SIDOARJO, 29 APRIL 2026 – Pendidikan adalah fondasi utama bagi masa depan bangsa, namun bagi sebagian keluarga, biaya sekolah tetap menjadi tantangan nyata di tengah himpitan ekonomi. Menanggapi realita tersebut, Badan Amil Zakat Nasional (BAZNAS) Kabupaten Sidoarjo kembali menunjukkan komitmennya dalam program pemberdayaan umat melalui penyaluran bantuan biaya pendidikan yang menyasar siswa-siswi prasejahtera di wilayah Gedangan.
Pada Rabu pagi (29/04), suasana di MI Terpadu Nurul Iman, Desa Ketajen, Kecamatan Gedangan, tampak lebih hangat dari biasanya. Sejak pukul 08.00 WIB, tim pelaksana BAZNAS Sidoarjo yang dipimpin oleh M. Na’im bersama petugas lapangan Khafidz, hadir untuk melaksanakan amanah para muzakki. Kegiatan ini bukan sekadar seremoni administratif, melainkan wujud nyata dari pengelolaan dana zakat, infak, dan sedekah yang berorientasi pada keberlanjutan masa depan anak bangsa.
Penyaluran bantuan dilakukan dalam dua sesi untuk memastikan ketertiban dan kedekatan emosional antara petugas dan penerima manfaat. Berdasarkan hasil asesmen lapangan, pada sesi pertama bantuan diberikan kepada 10 siswa. Sementara pada sesi kedua, sebanyak 7 siswa lainnya turut menerima dukungan dana pendidikan tersebut. Total 17 anak di Madrasah Ibtidaiyah tersebut kini dapat bernapas lebih lega untuk melanjutkan studi mereka tanpa bayang-bayang kendala finansial.
Na’im, Staf Pelaksana BAZNAS Sidoarjo, menegaskan bahwa kehadiran mereka adalah untuk memastikan hak pendidikan anak-anak tetap terjaga.
“Kami hadir di MI Terpadu Nurul Iman ini untuk memastikan bahwa tidak ada anak Sidoarjo yang putus sekolah hanya karena kendala biaya. Bantuan pendidikan ini adalah amanah dari masyarakat yang kami kelola dengan penuh tanggung jawab. Kami ingin para siswa fokus belajar, mengejar cita-cita, dan biarlah urusan biaya menjadi bagian dari ikhtiar kolektif kita bersama BAZNAS,” ujar M. Na’im di sela-sela penyaluran bantuan.
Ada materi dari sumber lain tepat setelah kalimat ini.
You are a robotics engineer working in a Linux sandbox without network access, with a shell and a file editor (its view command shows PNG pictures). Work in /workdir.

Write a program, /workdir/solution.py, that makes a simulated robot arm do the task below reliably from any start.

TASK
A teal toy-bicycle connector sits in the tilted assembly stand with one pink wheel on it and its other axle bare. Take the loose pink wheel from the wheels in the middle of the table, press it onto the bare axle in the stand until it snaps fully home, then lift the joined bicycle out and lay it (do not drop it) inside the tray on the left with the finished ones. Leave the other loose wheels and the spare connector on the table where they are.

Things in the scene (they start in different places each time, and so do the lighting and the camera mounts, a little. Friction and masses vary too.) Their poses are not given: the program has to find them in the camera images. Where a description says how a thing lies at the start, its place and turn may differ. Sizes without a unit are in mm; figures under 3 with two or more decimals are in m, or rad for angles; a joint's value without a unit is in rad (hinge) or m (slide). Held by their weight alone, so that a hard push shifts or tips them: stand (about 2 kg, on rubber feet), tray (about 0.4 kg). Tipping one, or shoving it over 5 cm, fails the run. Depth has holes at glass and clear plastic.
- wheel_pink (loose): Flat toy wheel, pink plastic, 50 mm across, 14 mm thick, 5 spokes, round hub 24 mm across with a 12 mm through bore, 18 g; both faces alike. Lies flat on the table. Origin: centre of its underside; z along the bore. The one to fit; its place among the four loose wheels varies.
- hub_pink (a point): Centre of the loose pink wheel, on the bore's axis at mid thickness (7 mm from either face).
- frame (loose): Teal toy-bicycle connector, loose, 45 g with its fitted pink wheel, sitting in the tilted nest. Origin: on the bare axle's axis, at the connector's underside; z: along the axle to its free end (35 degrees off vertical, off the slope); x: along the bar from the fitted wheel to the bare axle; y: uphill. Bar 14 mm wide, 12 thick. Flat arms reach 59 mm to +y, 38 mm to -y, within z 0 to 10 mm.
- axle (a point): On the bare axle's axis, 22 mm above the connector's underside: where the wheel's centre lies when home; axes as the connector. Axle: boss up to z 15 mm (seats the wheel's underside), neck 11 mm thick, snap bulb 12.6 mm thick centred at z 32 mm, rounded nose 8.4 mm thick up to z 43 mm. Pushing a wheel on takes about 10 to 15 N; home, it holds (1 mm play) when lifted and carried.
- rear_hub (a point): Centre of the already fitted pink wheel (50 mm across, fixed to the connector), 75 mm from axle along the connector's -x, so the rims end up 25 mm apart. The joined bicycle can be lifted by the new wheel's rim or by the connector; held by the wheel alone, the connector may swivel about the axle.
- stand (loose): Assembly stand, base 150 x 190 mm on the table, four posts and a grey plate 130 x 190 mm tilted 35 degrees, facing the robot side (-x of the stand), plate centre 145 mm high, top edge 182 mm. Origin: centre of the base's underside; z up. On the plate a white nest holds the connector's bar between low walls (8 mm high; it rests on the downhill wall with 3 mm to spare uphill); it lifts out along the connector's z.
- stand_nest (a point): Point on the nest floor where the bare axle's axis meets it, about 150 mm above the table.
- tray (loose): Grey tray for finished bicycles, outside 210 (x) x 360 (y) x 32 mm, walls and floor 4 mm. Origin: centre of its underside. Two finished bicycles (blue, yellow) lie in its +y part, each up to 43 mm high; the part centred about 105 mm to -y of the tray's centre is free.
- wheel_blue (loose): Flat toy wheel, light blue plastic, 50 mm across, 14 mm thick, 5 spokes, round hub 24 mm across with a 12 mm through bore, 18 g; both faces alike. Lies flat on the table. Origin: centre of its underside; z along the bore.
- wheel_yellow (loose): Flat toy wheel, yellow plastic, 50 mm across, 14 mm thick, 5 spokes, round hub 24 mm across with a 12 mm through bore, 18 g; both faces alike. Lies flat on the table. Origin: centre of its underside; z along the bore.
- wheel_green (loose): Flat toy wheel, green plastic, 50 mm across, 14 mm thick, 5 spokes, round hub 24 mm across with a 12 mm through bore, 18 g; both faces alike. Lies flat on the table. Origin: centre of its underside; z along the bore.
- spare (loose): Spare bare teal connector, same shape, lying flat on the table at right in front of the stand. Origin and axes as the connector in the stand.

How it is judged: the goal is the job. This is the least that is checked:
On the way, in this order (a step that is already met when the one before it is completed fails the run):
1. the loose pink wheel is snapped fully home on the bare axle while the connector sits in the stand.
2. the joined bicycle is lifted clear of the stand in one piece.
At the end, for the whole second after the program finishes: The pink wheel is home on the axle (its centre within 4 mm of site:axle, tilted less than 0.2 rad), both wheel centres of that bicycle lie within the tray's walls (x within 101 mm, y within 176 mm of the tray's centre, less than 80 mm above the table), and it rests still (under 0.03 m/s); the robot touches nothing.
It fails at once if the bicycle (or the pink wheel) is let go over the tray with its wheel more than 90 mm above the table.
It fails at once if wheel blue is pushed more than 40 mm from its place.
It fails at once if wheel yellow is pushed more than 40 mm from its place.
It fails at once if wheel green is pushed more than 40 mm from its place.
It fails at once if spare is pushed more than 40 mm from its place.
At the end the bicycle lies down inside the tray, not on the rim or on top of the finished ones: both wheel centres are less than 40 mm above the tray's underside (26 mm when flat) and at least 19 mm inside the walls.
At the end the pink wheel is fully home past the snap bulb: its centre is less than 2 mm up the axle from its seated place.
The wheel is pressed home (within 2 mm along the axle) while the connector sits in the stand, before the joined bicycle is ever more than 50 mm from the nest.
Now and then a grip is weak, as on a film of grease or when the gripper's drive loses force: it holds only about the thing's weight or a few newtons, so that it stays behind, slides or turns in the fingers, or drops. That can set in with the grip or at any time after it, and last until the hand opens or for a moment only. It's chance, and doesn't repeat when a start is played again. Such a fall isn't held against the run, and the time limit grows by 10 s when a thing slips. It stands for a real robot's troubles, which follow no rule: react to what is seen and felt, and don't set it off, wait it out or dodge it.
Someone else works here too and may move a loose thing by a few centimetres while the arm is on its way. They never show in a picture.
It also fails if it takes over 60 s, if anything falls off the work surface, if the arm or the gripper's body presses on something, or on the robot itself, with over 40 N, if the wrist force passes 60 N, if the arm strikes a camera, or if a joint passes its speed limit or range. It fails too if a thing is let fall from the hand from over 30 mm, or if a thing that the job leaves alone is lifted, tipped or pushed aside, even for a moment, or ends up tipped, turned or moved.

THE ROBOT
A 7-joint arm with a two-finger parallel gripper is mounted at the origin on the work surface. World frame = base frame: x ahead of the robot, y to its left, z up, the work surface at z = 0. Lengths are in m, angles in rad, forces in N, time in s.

Narasi filantropi yang dibangun BAZNAS Sidoarjo senantiasa mengedepankan sisi kemanusiaan. Di balik angka-angka distribusi, terdapat kisah haru dari para wali murid yang menaruh harapan besar pada pendidikan putra-putrinya. Bantuan ini diharapkan mampu mengurangi beban finansial keluarga di Desa Ketajen, sekaligus menjadi stimulus bagi sekolah untuk terus memberikan layanan pendidikan terbaik bagi putra-putri daerah.
Na’im menambahkan bahwa program ini merupakan bagian integral dari visi besar penguatan umat. Melalui bantuan yang tepat sasaran, zakat tidak hanya berfungsi sebagai penyuci harta, tetapi juga sebagai instrumen pengentasan kemiskinan melalui jalur pendidikan. Dengan terpenuhinya kebutuhan dasar sekolah, diharapkan dampak sosial dari program ini akan melahirkan generasi cerdas yang kelak mampu mengubah status keluarganya dari mustahik menjadi muzakki.
Kegiatan yang berakhir pada pukul 10.00 WIB ini meninggalkan kesan mendalam bagi civitas akademika MI Terpadu Nurul Iman. BAZNAS Sidoarjo berkomitmen untuk terus memonitor perkembangan para penerima manfaat melalui rencana tindak lanjut yang terukur, guna memastikan bantuan ini memberikan dampak jangka panjang bagi prestasi akademik siswa di masa depan.